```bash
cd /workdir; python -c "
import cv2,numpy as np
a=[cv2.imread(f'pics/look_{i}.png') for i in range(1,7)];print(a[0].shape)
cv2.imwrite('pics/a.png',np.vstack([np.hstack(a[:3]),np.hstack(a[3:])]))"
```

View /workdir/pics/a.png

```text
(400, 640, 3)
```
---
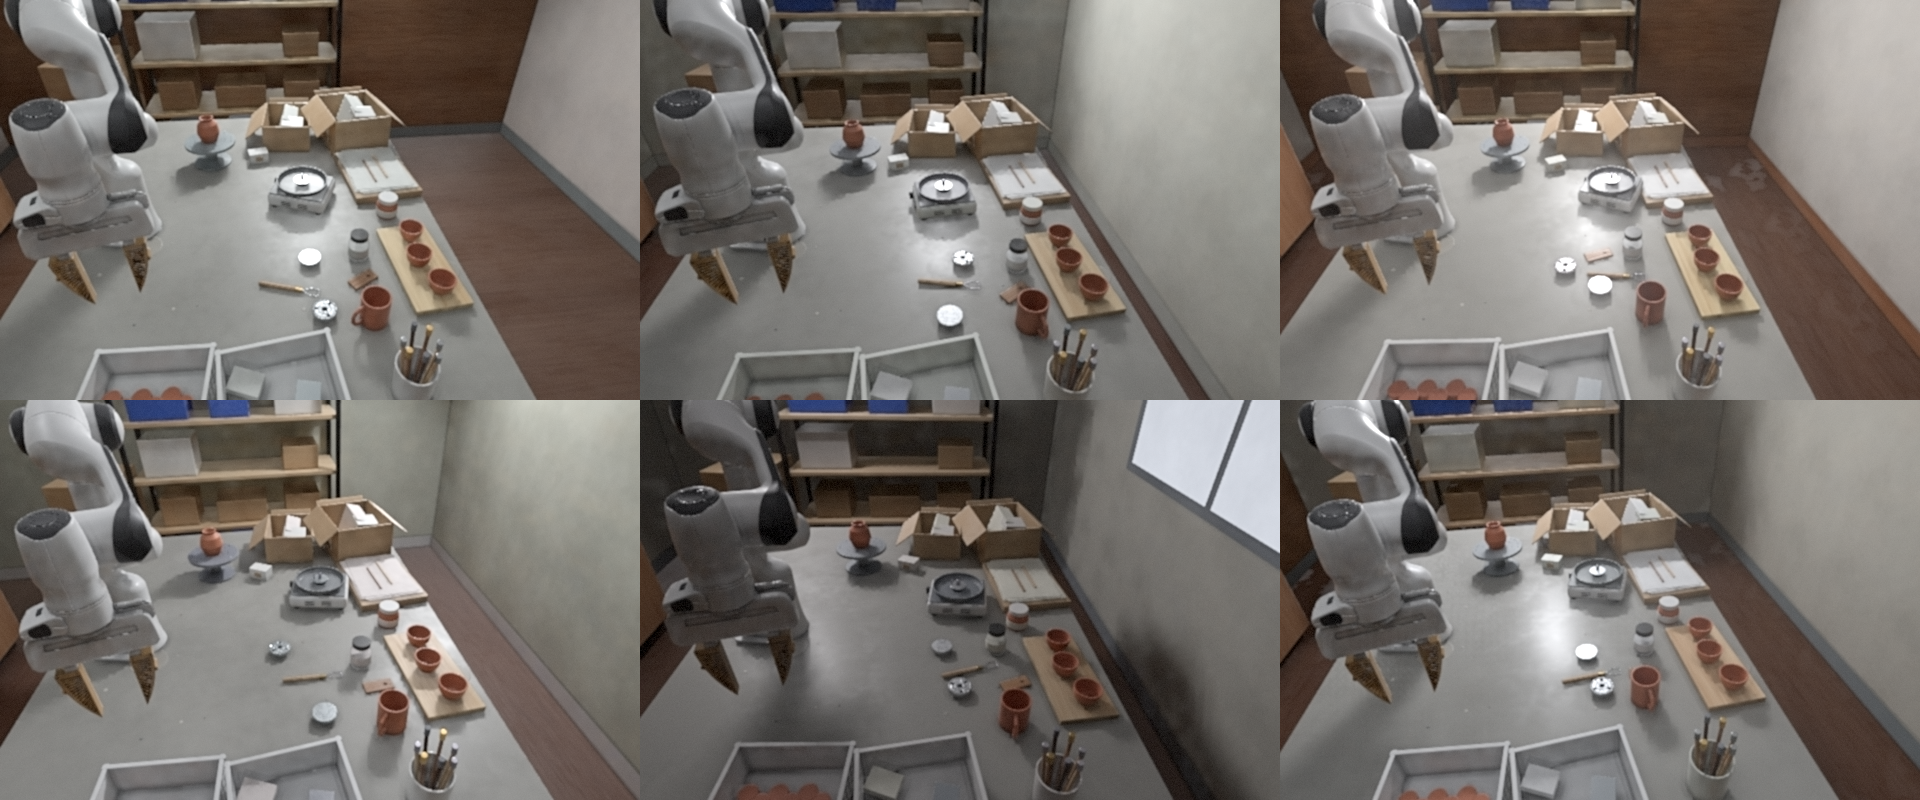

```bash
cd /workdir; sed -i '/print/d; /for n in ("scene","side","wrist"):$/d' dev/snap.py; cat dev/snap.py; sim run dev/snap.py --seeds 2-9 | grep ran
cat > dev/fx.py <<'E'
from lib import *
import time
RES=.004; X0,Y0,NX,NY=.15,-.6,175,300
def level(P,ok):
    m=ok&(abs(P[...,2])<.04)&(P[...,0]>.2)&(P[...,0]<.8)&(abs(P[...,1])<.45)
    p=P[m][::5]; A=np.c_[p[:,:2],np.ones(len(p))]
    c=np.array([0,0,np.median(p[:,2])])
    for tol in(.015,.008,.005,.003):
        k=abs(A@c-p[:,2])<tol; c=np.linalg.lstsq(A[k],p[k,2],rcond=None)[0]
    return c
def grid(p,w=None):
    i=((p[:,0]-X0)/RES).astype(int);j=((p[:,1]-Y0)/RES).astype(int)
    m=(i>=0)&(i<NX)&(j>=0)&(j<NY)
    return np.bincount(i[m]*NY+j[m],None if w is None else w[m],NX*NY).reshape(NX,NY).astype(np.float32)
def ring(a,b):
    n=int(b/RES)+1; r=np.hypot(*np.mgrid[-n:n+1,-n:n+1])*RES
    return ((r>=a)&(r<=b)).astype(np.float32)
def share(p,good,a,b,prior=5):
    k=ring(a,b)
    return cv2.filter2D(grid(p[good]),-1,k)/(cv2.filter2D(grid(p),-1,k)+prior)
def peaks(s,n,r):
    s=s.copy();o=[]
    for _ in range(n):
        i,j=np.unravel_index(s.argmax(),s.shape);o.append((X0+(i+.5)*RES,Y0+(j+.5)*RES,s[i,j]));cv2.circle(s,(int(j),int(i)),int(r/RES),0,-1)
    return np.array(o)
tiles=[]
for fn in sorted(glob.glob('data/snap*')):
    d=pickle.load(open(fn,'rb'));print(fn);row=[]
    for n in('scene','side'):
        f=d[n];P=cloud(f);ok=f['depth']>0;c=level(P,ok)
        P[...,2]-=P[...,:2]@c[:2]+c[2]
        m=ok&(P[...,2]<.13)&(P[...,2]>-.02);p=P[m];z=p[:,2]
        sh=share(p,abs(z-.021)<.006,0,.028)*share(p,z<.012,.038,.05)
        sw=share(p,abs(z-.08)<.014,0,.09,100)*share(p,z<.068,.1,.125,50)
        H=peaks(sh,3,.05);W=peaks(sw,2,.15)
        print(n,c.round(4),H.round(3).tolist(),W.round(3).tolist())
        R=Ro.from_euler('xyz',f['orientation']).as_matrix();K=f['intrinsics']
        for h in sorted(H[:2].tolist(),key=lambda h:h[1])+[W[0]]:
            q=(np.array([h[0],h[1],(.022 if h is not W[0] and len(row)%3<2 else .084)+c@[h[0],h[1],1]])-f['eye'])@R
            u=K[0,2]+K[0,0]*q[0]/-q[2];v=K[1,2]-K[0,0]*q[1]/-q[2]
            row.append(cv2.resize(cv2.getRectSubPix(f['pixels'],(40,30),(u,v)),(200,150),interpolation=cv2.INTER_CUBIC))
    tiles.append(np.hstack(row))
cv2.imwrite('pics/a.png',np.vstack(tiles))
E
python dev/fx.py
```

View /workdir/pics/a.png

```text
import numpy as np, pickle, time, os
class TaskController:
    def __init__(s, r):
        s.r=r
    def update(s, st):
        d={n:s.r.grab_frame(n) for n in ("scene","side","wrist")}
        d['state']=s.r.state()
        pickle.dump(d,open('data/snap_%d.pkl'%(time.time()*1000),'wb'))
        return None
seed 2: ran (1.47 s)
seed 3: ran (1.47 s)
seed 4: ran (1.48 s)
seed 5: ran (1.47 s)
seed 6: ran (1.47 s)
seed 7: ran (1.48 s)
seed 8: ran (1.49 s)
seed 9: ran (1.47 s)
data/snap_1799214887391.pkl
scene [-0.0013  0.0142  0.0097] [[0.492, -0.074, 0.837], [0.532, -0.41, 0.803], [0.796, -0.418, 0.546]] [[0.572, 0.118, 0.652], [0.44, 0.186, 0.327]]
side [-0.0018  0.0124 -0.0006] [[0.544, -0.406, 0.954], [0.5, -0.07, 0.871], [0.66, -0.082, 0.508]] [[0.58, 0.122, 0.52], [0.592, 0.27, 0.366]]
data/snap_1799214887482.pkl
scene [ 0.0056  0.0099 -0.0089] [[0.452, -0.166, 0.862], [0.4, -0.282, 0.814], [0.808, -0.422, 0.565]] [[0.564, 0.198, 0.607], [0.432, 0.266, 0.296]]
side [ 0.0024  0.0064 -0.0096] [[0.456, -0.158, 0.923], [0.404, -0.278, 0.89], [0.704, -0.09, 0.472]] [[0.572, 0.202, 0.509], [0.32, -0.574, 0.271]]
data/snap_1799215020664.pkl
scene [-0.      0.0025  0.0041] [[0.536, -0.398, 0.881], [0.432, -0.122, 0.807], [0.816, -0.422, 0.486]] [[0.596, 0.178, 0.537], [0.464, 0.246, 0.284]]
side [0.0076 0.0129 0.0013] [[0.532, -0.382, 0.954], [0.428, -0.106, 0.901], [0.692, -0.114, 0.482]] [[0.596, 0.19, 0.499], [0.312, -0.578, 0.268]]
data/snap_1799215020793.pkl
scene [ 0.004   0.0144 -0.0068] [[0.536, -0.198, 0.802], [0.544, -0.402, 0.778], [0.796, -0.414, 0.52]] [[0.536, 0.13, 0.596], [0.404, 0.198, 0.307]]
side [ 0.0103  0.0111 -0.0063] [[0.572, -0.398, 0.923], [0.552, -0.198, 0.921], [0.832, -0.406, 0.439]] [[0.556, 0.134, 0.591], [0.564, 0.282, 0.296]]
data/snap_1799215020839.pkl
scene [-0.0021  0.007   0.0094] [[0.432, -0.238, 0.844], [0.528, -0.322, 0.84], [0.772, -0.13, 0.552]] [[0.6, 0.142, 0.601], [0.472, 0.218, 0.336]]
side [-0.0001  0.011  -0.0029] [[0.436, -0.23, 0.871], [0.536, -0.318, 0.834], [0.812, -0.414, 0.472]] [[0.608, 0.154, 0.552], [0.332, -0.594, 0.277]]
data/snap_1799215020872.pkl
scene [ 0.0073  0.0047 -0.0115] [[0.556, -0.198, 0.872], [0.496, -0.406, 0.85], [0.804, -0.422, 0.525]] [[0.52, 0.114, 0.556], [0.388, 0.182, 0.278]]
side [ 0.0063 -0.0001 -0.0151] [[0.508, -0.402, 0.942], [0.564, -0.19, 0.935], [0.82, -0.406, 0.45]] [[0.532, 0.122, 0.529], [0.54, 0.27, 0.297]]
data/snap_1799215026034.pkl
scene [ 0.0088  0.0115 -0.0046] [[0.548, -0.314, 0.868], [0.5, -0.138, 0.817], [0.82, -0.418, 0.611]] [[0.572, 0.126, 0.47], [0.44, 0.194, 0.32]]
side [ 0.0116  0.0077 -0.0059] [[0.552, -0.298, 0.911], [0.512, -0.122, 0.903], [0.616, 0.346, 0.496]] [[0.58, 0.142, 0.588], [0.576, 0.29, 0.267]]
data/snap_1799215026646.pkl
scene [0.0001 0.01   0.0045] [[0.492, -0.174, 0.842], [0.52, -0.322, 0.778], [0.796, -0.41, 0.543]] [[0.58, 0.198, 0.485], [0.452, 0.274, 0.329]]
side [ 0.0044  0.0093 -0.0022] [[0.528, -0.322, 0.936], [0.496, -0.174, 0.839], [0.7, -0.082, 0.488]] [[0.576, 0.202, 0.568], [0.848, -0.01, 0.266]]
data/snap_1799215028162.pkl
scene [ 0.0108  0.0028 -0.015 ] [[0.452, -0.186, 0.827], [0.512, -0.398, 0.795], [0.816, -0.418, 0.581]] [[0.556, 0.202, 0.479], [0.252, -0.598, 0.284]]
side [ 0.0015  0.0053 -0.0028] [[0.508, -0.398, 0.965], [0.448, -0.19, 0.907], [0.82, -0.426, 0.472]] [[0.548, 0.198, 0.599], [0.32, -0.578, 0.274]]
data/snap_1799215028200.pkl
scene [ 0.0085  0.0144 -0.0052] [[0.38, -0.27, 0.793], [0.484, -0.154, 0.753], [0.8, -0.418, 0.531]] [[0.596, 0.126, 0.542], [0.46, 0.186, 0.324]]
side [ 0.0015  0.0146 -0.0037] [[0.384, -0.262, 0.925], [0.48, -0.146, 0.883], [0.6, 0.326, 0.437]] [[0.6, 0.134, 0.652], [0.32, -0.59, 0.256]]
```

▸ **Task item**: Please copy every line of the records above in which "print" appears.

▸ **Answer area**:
a=[cv2.imread(f'pics/look_{i}.png') for i in range(1,7)];print(a[0].shape)
cd /workdir; sed -i '/print/d; /for n in ("scene","side","wrist"):$/d' dev/snap.py; cat dev/snap.py; sim run dev/snap.py --seeds 2-9 | grep ran
    d=pickle.load(open(fn,'rb'));print(fn);row=[]
        print(n,c.round(4),H.round(3).tolist(),W.round(3).tolist())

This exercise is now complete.